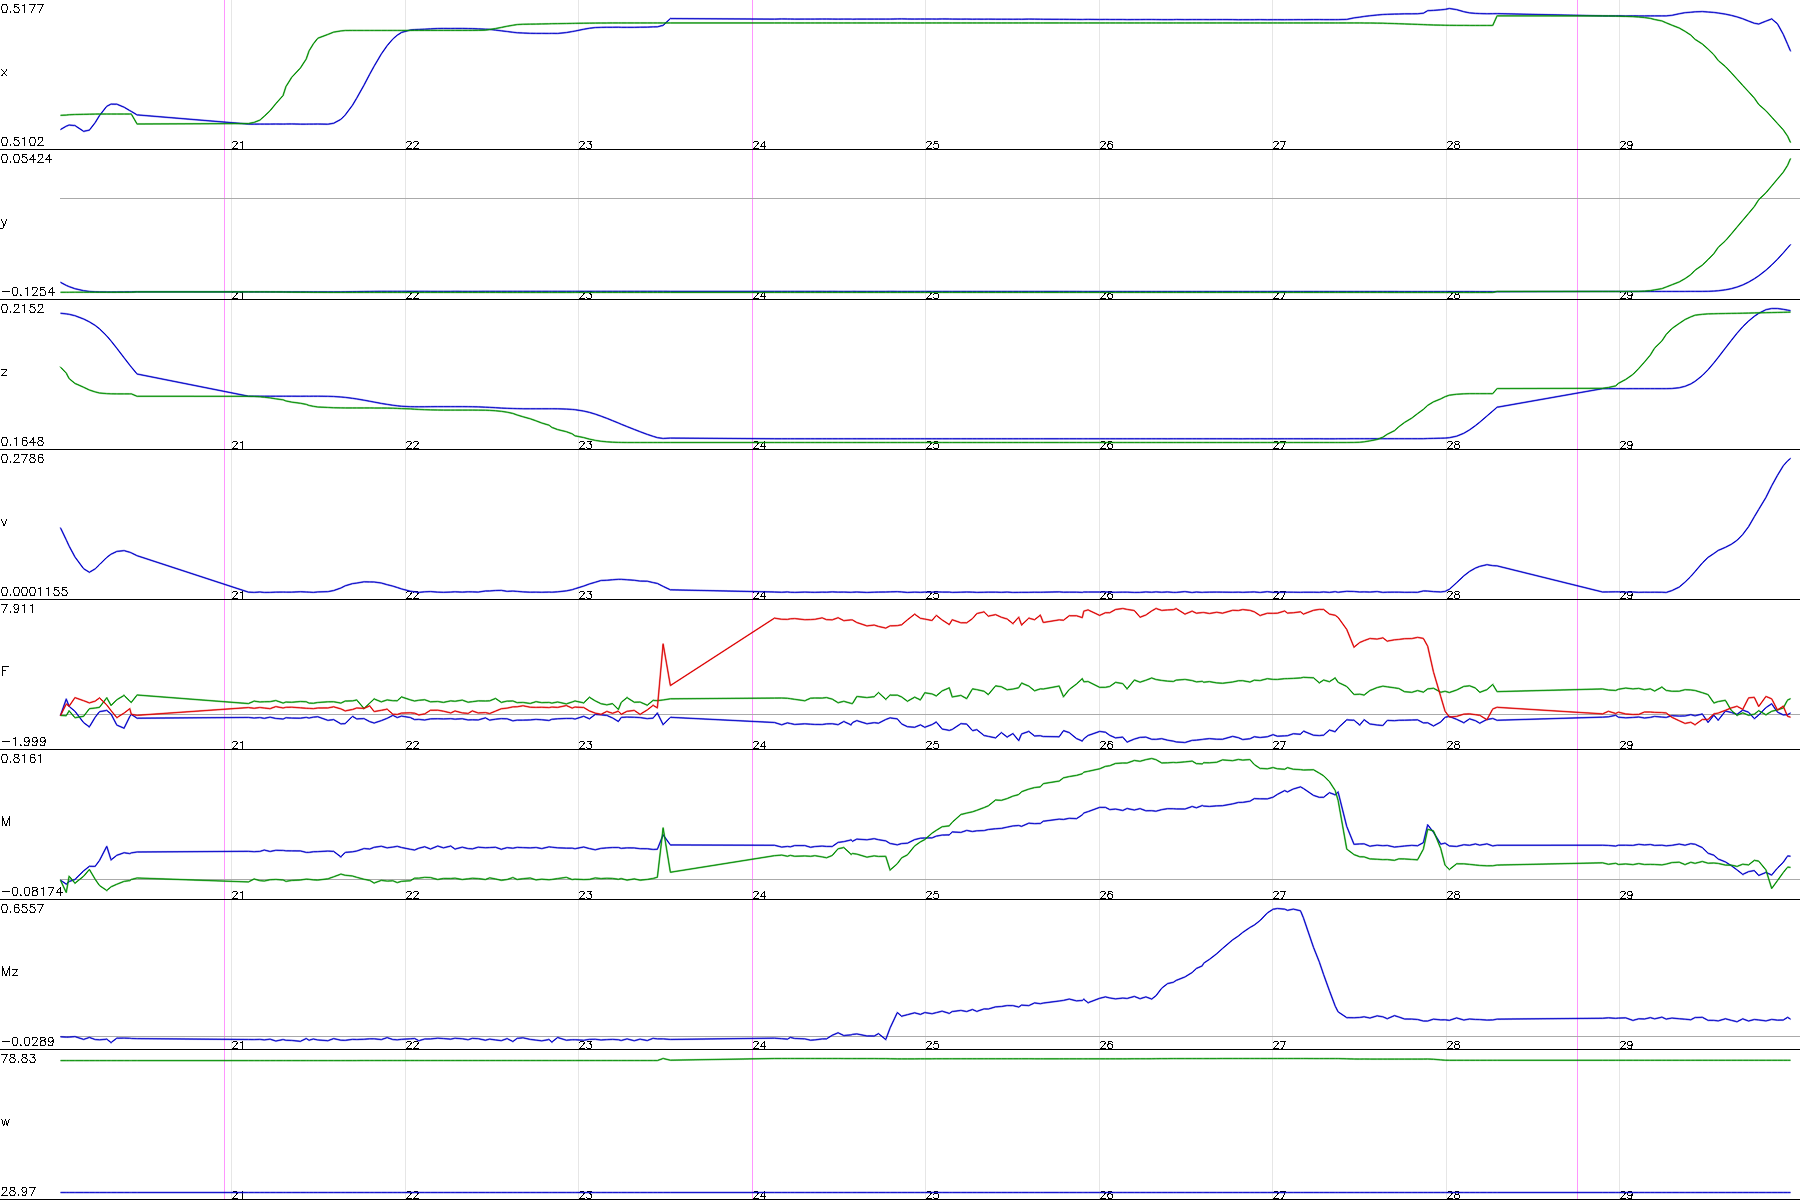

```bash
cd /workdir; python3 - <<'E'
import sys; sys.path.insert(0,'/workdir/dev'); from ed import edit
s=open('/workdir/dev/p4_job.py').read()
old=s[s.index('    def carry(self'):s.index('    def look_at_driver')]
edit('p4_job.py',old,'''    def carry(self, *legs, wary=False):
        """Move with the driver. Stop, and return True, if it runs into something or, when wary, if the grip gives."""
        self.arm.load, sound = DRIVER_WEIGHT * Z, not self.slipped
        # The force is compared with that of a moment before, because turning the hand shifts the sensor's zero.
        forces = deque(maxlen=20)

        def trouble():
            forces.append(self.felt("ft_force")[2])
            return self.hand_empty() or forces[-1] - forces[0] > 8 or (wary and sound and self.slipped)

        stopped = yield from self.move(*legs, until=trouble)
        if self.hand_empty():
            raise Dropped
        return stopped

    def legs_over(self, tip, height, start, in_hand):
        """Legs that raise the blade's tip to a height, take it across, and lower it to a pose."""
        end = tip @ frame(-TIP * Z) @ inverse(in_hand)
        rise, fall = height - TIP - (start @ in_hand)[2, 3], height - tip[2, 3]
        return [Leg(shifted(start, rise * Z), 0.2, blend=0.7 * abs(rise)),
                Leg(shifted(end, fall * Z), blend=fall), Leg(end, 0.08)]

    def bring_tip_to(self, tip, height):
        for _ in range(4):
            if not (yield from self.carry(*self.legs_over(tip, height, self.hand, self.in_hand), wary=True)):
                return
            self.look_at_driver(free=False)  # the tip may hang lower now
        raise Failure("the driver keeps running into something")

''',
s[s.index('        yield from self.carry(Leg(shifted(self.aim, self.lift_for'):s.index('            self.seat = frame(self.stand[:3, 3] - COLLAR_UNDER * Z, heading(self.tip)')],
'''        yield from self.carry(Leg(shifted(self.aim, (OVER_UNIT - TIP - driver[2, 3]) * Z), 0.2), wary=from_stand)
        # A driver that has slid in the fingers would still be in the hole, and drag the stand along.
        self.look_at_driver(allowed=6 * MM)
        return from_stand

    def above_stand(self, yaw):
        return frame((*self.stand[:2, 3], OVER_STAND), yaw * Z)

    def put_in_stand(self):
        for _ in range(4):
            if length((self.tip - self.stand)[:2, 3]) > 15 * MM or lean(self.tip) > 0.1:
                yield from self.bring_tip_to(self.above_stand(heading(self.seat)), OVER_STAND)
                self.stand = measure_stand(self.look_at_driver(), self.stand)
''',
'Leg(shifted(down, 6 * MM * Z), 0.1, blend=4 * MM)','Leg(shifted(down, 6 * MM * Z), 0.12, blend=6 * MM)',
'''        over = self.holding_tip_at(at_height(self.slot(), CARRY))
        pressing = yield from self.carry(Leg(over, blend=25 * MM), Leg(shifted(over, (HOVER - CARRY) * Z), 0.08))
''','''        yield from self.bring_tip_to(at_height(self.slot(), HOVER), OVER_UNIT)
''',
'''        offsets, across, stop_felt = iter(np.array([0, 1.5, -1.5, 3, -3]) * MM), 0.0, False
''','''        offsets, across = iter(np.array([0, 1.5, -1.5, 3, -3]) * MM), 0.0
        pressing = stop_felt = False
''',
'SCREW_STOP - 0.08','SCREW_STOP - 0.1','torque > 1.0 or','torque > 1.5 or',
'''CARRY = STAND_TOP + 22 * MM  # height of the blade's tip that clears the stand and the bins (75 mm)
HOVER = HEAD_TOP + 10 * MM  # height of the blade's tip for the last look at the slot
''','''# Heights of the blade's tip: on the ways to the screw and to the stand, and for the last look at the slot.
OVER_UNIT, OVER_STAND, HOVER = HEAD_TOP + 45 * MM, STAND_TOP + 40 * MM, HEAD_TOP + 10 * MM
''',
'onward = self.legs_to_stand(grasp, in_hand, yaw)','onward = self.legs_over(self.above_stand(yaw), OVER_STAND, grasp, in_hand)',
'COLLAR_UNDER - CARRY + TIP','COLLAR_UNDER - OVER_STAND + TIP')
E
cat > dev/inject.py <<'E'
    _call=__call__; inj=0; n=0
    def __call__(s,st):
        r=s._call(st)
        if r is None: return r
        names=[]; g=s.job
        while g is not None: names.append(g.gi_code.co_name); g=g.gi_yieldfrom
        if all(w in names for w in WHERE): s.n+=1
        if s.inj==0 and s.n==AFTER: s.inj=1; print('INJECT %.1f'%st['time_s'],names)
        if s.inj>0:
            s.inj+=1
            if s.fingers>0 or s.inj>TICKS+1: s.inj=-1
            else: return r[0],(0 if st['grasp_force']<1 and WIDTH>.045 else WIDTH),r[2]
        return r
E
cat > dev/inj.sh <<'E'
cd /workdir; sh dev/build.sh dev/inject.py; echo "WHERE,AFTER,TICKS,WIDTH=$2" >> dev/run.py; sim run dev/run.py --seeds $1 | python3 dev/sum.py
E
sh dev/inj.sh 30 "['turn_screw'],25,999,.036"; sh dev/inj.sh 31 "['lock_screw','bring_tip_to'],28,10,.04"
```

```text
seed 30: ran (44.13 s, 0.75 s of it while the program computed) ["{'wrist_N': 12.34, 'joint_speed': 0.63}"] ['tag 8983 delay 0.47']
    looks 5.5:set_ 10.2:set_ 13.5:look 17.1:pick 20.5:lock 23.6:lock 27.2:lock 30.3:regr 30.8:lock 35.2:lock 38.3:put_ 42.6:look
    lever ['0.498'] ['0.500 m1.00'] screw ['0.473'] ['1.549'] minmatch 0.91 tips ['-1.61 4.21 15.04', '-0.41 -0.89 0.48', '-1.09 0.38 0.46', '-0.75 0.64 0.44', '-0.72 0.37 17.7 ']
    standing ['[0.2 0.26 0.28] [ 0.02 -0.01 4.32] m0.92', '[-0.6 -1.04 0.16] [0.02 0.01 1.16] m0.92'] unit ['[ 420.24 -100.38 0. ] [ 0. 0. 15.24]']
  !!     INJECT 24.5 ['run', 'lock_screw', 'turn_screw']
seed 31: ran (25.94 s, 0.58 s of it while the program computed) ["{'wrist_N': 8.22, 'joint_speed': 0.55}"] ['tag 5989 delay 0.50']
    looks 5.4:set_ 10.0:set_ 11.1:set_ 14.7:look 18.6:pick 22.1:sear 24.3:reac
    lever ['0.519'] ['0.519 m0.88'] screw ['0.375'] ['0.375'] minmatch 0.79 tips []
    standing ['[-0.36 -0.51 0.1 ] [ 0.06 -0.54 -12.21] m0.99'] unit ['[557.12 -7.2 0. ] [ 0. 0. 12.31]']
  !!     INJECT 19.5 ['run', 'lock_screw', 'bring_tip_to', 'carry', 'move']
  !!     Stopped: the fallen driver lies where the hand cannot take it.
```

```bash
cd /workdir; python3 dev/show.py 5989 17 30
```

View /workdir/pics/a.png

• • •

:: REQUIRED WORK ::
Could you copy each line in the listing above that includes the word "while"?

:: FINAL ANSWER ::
        while g is not None: names.append(g.gi_code.co_name); g=g.gi_yieldfrom
seed 30: ran (44.13 s, 0.75 s of it while the program computed) ["{'wrist_N': 12.34, 'joint_speed': 0.63}"] ['tag 8983 delay 0.47']
seed 31: ran (25.94 s, 0.58 s of it while the program computed) ["{'wrist_N': 8.22, 'joint_speed': 0.55}"] ['tag 5989 delay 0.50']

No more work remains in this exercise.